Frank and Maria have been talking. They tell him they have just paid a deposit on a house and twenty acres of
land. The building needs renovation, they say, but the soil is rich and they are keen to grow vegetables. ‘Much better than sitting in front of a computer screen, wriggling your fingers and hitting the keys,’ Frank declares, watching his father for a response. ‘You must come and see the place, Dad. It has a large new shed. But as for the rest…’ He grins. ‘It’d be great if you could give us a hand. It’s a very pleasant drive from Melbourne.’
‘Sure,’ Martin agrees, not voicing any reservations. ‘I’ll drive over and help you out.’

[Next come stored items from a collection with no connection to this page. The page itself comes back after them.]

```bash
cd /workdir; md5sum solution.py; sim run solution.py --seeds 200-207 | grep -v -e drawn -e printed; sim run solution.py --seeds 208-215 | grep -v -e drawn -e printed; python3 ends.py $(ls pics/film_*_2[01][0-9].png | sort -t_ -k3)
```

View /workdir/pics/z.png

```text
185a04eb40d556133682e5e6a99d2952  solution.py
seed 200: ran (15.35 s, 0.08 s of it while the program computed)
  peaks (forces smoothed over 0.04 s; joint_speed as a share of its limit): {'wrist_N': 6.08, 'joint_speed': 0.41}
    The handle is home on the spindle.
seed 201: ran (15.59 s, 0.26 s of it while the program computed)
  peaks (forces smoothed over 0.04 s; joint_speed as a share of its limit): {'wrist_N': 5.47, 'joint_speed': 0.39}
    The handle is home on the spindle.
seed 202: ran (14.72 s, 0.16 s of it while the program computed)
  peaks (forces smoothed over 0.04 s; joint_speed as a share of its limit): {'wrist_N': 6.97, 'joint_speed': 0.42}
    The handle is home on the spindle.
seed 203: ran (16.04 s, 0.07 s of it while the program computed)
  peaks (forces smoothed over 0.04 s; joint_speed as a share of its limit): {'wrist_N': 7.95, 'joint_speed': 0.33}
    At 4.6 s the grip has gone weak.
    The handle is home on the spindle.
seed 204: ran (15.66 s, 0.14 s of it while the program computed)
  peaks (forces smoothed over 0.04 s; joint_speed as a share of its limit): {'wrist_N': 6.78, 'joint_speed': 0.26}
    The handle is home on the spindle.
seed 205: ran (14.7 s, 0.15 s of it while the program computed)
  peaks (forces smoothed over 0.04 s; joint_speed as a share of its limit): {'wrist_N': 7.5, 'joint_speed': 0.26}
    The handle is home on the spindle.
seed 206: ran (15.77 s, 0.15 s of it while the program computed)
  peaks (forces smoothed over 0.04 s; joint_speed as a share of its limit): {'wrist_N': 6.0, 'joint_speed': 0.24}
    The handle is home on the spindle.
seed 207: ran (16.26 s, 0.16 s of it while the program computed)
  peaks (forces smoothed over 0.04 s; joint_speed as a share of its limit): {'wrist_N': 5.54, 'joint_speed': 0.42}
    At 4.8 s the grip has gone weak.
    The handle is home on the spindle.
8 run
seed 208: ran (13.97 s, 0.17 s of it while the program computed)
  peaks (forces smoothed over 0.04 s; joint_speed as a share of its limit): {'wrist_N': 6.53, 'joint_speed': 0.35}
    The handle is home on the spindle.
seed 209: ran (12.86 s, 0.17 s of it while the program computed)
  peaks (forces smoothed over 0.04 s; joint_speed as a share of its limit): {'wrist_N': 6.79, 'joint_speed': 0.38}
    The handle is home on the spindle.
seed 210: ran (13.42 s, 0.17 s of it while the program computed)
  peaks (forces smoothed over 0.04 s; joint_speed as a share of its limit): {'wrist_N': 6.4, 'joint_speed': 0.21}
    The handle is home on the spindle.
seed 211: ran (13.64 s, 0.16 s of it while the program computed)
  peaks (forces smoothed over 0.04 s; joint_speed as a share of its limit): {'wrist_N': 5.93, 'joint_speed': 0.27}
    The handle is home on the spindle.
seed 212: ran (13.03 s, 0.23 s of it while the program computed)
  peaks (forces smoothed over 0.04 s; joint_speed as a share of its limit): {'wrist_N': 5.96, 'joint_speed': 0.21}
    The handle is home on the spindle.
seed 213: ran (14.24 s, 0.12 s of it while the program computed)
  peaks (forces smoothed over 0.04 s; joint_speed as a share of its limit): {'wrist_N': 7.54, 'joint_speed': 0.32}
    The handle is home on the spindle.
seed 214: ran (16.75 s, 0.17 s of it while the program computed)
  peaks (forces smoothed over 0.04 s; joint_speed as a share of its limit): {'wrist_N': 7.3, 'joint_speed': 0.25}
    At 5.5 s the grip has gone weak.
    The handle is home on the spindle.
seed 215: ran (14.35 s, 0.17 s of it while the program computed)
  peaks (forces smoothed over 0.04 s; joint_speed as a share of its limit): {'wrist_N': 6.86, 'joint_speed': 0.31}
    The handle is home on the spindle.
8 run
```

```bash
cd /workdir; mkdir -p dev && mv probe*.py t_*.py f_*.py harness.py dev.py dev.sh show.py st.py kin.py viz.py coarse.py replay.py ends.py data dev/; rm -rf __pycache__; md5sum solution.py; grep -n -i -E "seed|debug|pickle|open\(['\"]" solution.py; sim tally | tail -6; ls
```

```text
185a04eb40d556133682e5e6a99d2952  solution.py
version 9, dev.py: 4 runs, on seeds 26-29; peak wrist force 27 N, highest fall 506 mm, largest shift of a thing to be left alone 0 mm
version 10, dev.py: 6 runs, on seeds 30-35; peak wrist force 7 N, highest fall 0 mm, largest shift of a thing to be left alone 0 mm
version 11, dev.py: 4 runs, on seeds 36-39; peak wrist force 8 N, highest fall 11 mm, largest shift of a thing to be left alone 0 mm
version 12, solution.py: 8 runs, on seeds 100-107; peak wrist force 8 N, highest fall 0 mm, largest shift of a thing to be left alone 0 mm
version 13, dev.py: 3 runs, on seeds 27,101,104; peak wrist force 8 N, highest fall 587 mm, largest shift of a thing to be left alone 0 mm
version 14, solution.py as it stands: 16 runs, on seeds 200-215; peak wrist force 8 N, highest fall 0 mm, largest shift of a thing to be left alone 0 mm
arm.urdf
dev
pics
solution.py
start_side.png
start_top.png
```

Maria has to leave. ‘Doctor’s appointment.’ She beams and runs a hand across the top of her belly.
Martin looks fearfully at her. He has read that the long-term effects of reglone, grammoxone, tordone and hyva across generations ‘cannot be ascertained with authority’. But he doesn’t know how to talk about this with them. Maybe it’s a case of over-anxiety. After all, some studies say there is only a remote possibility that subsequent generations may be affected. Over the years, though, doctors have been hesitant about answering his questions. ‘There is insufficient data for any definitive conclusions.’ Maybe he ought to leave the matter alone. After all, Frank was fine other than the skin rashes he suffered as a child.
SIX
Martin stares out of the large window. He and Ron have been discussing the price of petrol, the greed of banks and the concerns of middle-aged men: the latest news on prostate cancer, weight-related problems. A mesh of words to fend off any talk of Colin Gear’s lingering illness.
The winter’s sun splashes the footpath with buttery light. Martin watches the pedestrians saunter along, most of them with manageable pasts, he muses, only needing to negotiate the obstacles of everyday life.